For it occurred to him that he was not alone. There had been someone – perhaps several someones – watching him in Vientiane, and in Paris too he got echoes of them, nothing concrete, nothing established, but little echoes coming back a little off, a tone of voice, the way an answer had been phrased – too smoothly, too quickly, as if the person being questioned had had occasion to formulate the answer before. There could have been someone else on the same trail, they could even be using Joe – it was a possibility he didn’t like to contemplate, but there it was, and so he worried, and smoked, and followed the boy at a distance, and at the same time watched for a tail, but he could see no one following, and it occurred to him how ridiculous he was being, and yet –
They had shot at him. And perhaps it was merely a warning shot, but they were watching him, he had to go on the assumption that they were, whoever they were, whatever they wanted – and it occurred to him that, sooner or later, he would have to find out. The boy meanwhile was walking along with no care in the world, an anonymous, small brown boy, turning away from Avenue Hausmann, going north, Joe following, the road becoming narrower and quieter, and when he looked in the reflection of shop windows he could still see nothing and no one behind. It was a hot day. The cigarette had scorched his fingers and he had dropped it and now he was sweating, and still the boy was going ahead with the mail meant for someone else, until at last he had crossed a road and disappeared into a green grassy space, and Joe paused: it was the back of the Parc Monceau.
He hesitated before going in, and he didn’t know why.
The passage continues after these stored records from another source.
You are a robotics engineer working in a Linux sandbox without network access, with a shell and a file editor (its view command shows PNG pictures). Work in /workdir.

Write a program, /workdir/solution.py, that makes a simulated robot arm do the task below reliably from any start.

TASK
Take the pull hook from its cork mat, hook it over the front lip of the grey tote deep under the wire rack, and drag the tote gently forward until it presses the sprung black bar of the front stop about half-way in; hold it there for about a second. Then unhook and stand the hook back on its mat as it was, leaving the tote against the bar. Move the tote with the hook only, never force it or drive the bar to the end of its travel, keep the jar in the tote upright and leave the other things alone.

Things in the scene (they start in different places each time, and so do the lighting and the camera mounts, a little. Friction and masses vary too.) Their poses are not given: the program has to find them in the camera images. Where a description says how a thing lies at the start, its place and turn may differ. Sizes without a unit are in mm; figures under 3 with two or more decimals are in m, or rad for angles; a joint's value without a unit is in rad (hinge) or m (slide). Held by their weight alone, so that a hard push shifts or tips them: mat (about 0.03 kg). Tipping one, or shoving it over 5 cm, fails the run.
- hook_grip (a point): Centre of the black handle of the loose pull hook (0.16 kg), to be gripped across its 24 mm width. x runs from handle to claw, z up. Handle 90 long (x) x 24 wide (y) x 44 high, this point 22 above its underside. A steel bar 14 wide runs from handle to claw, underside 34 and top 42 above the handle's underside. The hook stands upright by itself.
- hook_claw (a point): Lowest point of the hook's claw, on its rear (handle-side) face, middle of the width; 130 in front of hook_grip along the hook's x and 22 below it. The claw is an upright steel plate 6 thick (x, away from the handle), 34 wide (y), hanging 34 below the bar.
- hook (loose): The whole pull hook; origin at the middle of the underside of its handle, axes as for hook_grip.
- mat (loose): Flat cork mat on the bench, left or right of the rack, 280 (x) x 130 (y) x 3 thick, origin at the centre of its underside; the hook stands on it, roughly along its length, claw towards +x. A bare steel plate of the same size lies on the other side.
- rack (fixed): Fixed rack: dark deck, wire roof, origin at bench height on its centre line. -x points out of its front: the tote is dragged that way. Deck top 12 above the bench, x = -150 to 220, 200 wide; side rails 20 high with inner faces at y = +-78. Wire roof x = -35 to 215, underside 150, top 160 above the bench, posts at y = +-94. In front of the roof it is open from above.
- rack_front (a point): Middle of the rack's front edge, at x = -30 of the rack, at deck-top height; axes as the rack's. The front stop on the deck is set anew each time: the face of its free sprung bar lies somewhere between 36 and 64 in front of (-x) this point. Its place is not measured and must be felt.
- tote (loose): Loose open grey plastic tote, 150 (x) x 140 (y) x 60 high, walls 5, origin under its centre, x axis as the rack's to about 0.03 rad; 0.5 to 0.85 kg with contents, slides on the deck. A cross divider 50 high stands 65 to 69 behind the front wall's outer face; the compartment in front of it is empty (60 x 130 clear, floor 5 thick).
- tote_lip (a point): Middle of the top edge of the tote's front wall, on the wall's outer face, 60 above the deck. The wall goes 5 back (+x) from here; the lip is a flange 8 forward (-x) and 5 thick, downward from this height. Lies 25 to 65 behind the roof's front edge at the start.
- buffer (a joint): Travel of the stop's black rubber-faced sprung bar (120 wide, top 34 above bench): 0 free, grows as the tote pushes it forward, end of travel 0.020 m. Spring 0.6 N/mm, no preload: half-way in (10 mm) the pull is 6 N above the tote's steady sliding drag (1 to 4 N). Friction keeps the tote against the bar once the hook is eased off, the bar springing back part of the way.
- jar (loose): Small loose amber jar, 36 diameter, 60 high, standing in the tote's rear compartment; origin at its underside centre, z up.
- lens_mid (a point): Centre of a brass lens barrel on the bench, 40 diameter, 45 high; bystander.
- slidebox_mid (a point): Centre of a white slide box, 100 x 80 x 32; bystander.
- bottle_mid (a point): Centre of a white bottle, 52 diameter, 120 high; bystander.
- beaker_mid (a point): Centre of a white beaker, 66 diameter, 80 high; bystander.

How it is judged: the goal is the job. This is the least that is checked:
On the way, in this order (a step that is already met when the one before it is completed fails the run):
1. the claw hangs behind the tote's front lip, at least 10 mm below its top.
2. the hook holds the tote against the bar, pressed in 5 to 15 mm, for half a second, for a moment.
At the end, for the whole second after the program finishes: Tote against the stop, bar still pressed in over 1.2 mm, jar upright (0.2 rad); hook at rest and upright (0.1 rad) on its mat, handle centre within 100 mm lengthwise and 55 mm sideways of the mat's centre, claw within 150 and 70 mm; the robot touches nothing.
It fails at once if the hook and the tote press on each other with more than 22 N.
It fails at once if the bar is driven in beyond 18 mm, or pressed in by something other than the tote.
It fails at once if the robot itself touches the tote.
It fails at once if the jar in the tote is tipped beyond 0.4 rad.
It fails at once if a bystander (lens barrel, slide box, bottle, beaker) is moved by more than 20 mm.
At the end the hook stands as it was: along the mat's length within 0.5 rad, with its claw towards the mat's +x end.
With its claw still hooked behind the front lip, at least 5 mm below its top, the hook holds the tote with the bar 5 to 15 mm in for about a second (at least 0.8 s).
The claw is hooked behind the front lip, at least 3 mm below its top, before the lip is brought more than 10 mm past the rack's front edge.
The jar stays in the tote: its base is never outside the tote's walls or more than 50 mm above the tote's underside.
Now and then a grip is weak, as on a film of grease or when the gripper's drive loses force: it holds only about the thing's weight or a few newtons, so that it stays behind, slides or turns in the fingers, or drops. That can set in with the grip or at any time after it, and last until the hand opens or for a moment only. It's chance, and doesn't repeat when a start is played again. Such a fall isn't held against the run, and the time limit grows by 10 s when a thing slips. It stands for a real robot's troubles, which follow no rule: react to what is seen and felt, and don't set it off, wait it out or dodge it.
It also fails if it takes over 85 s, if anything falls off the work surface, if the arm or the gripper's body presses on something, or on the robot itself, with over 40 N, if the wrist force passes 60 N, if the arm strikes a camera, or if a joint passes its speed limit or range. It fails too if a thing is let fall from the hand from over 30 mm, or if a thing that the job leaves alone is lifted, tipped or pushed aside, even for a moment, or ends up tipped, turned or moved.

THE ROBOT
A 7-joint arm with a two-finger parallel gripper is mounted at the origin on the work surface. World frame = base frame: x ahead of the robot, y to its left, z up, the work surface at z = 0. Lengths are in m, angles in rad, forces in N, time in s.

He had never been there before, and yet it felt as if he had. The knowledge of a memory, rather than the memory itself, nagged at him. He knew the park, without quite knowing how or why he knew it.
He walked down the tree-lined Avenue Ruysdaël, and into Monceau.
fabriques
——
It was a small green place, a little self-contained bubble of a world inside, and yet away from, the city proper. On a bench in the grass an elderly man sat, slowly eating a sandwich. The man seemed entirely occupied with the laborious process of eating. He brought the baguette to his mouth and took a bite from it, nibbling the sides so that they were equal, then brought the baguette down again to the off-white napkin spread on his knees, and chewed. He chewed with great concentration, all teeth involved in the process, while his hands held the partially-eaten baguette over his knees and his eyes stared into space, grey bushy eyebrows moving up and down with the rhythm of his eating. At last the man swallowed, waited, allowed the food to travel before lifting the sandwich again and repeating the process.
Joe continued to follow the boy, but more with his eyes. The boy had been there before. He knew his way through the quiet. Joe wished it were the same for him. There were curious structures dotted around the park. There was a Chinese fort. There was a Dutch windmill. There were Corinthian pillars. And the word came to Joe as he followed the boy’s progress towards – yes – the miniature, brick-made Egyptian pyramid that sat nestled under the trees.